1. Ketika Perbedaan Memisahkan Kita
Sartika dan Indah adalah dua wanita muda yang telah berteman sejak usia muda. Mereka berteman sejak masih di sekolah menengah.
Indah adalah putra seorang pengasuh di sekolah menengah tempat dia bekerja.
Sartika sekarang adalah putra dari kepala yayasan di sekolah menengah tempat ia dan Idrus bersekolah.
Mereka berteman dengan orang kepercayaan ini, terlepas dari perbedaan status sosial di antara mereka.
Mereka tidak peduli dengan status sosial mereka. Namun, orang-orang di sekitar mereka sangat peduli, terutama orang tua mereka.
Ayah yang cantik selalu menyarankan anak-anaknya untuk percaya diri ketika berhadapan dengan sartika.
Begitu juga dengan ayah Sartika untuk anaknya. Kedua orang tua tidak pernah berhenti merekomendasikan mereka. Namun, mereka masih bodoh dan tidak peduli.
Indah dan Sartika adalah teman sampai mereka lulus SMA. Setelah lulus, mereka juga menjalani kehidupan masing-masing.
Indah menjalani hidupnya sebagai pemilik toko musik. Sementara itu, Sartika menjalani hidupnya sebagai mahasiswa akuntansi di universitas negeri di ibukota.
Suatu hari Sartika ingin membeli CD dari grup idolanya di sebuah toko musik. Sartika memasuki toko musik.
Ketika dia mencoba mengambil CD targetnya di salah satu rak toko, dia tiba-tiba melihat sosok Idrus, yang sedang merapikan CD di toko di rak berikutnya.

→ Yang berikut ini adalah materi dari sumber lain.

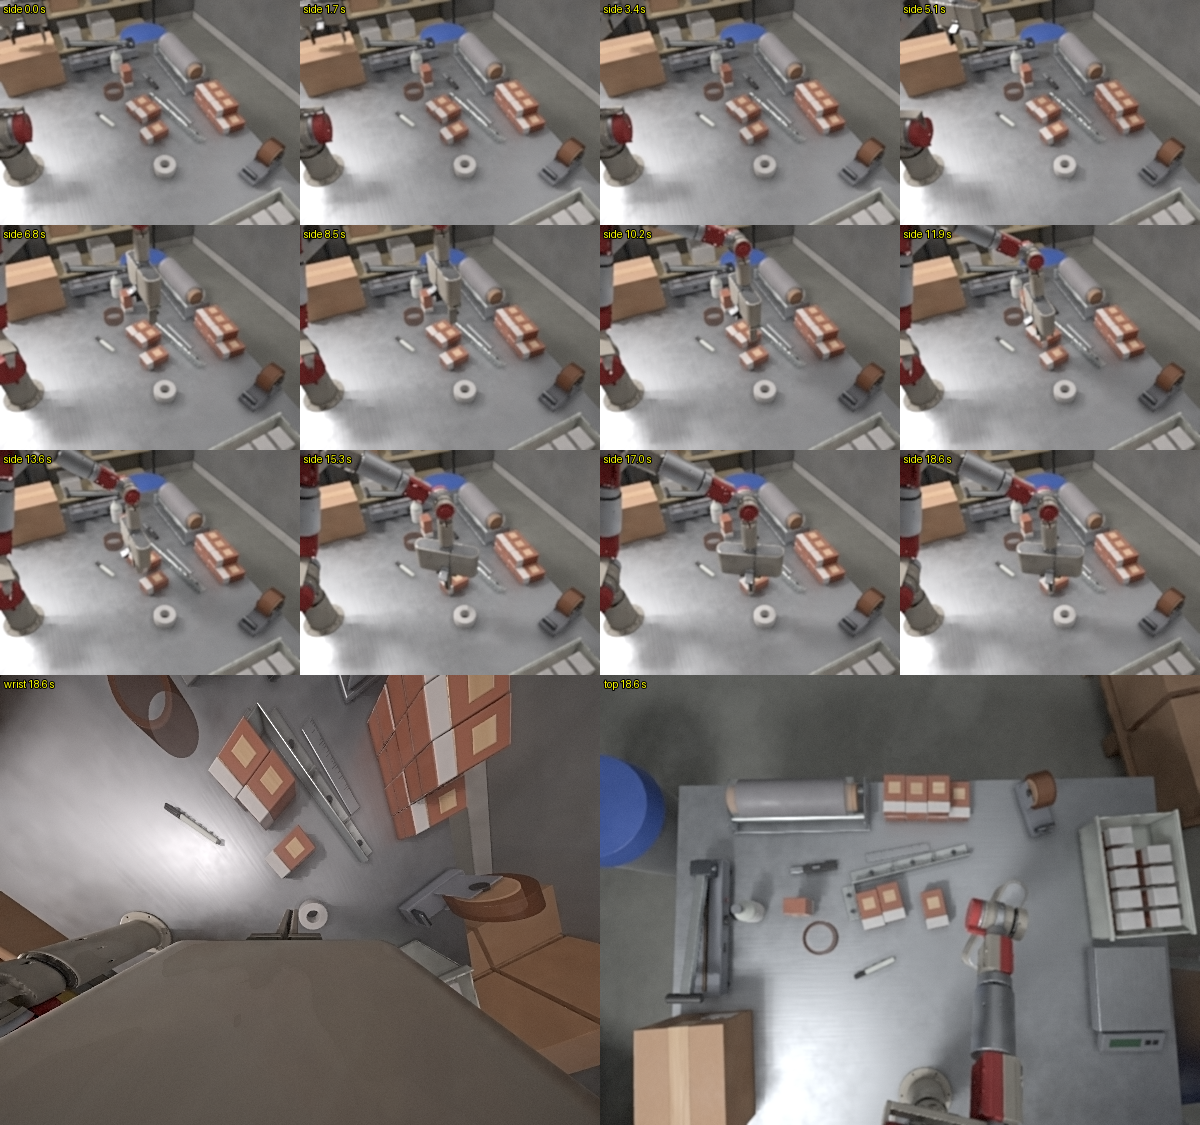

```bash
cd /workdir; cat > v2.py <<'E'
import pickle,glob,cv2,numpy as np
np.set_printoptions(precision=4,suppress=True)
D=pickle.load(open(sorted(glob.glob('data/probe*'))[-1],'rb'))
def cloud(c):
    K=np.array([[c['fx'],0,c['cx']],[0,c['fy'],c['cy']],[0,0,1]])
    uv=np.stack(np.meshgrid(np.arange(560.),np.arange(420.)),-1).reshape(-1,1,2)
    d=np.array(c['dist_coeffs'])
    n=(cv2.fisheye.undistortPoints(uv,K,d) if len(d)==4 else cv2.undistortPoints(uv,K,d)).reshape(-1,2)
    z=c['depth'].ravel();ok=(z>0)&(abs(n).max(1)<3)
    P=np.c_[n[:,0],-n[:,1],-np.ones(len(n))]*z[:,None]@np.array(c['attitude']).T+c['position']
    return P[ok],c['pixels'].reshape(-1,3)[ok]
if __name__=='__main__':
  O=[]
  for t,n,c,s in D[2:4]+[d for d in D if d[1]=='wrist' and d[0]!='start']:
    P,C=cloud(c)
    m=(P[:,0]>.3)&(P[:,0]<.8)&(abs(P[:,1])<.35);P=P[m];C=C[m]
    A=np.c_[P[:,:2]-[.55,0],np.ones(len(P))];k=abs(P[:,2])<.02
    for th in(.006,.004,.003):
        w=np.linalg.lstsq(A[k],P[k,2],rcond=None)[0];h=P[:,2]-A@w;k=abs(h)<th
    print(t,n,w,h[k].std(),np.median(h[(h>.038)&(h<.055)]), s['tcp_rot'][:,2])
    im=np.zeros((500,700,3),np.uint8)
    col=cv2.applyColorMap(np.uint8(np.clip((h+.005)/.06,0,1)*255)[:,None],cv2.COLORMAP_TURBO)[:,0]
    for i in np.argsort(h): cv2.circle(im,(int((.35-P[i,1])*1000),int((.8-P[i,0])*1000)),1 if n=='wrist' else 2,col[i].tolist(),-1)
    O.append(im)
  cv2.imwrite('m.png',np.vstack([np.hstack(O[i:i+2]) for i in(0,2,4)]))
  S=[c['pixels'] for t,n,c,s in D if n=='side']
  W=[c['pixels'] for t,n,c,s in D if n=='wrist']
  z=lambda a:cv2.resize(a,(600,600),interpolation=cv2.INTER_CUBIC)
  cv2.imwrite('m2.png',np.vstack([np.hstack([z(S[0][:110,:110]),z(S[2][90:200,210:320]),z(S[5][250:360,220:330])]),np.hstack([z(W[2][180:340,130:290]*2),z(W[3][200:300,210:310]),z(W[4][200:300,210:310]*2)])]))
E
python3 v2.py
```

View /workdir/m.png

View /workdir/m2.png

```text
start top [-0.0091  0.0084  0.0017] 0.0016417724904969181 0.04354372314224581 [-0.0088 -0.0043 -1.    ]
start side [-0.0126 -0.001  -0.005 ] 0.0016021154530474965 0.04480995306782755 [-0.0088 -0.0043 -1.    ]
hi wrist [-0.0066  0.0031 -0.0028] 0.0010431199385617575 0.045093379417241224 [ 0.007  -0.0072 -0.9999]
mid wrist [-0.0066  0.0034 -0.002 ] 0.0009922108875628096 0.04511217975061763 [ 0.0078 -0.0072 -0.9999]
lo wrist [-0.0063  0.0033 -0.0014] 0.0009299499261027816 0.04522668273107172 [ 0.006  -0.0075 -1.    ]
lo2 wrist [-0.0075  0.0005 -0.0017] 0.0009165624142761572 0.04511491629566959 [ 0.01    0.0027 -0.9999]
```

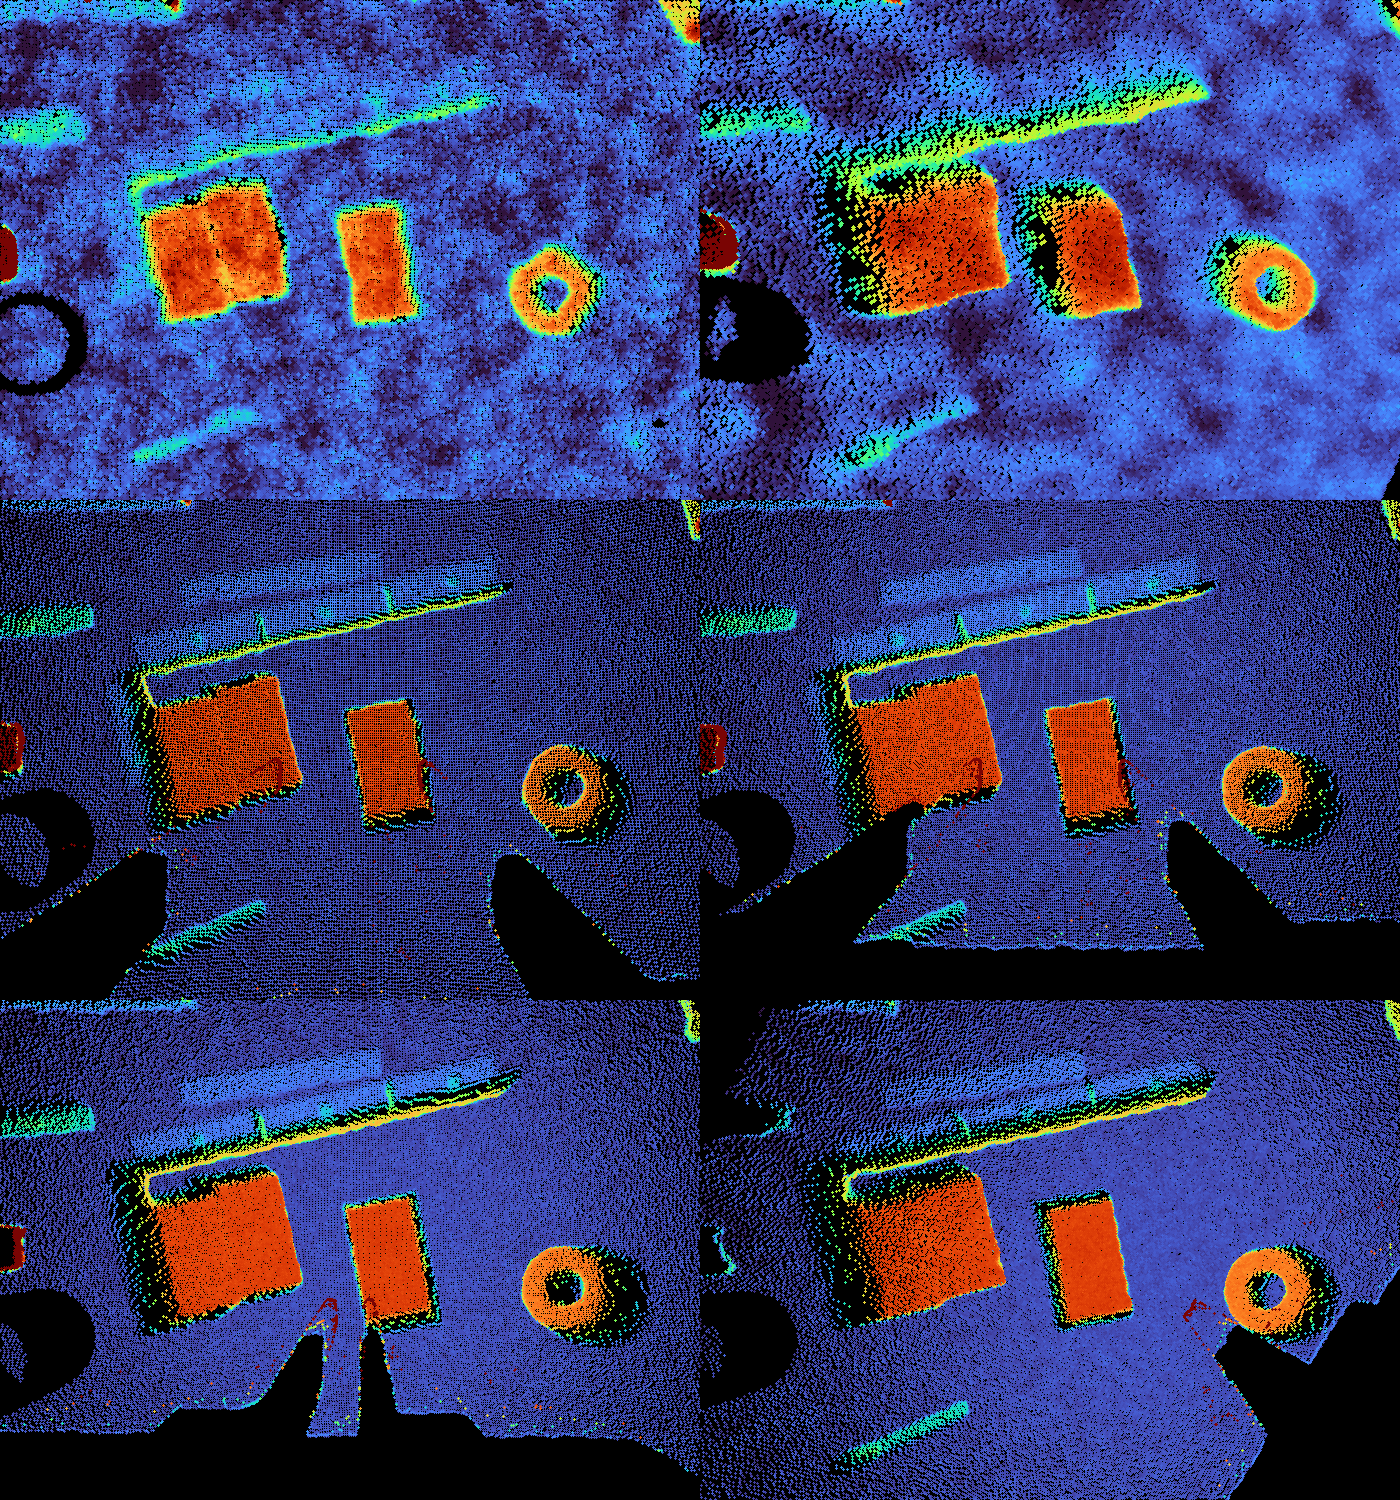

Kartika mendekati temannya dan menyapanya. Senang terkejut menghindari keberadaan sahabatnya. “Kenapa kamu bertingkah seperti ini?” Sartika bertanya sedikit keras.
Beautiful tidak menjawab dan melewati wanita itu. Maafkan aku, Sartika. Saya harus menghindari Anda.
Aku tidak ingin ayahmu mengancamku lagi karena aku berteman denganmu. Interior bagus.
Sebelum Indah lulus dari sekolah menengah, ayah Sartika telah datang kepadanya dan mengancam bahwa ia tidak akan dapat menghubungi Sartika setelah lulus.
Ayah Sartika berpendapat bahwa Indah hanyalah warga negara yang tidak pantas berteman dengan anak-anaknya, yang berasal dari keluarga kaya.
Di sisi lain, Sartika masih tidak percaya dengan sikap sahabatnya. Kenapa dia bersikap seperti ini?
Apakah dia membenci saya atau ada hal lain yang melakukannya? Pikir Sartika.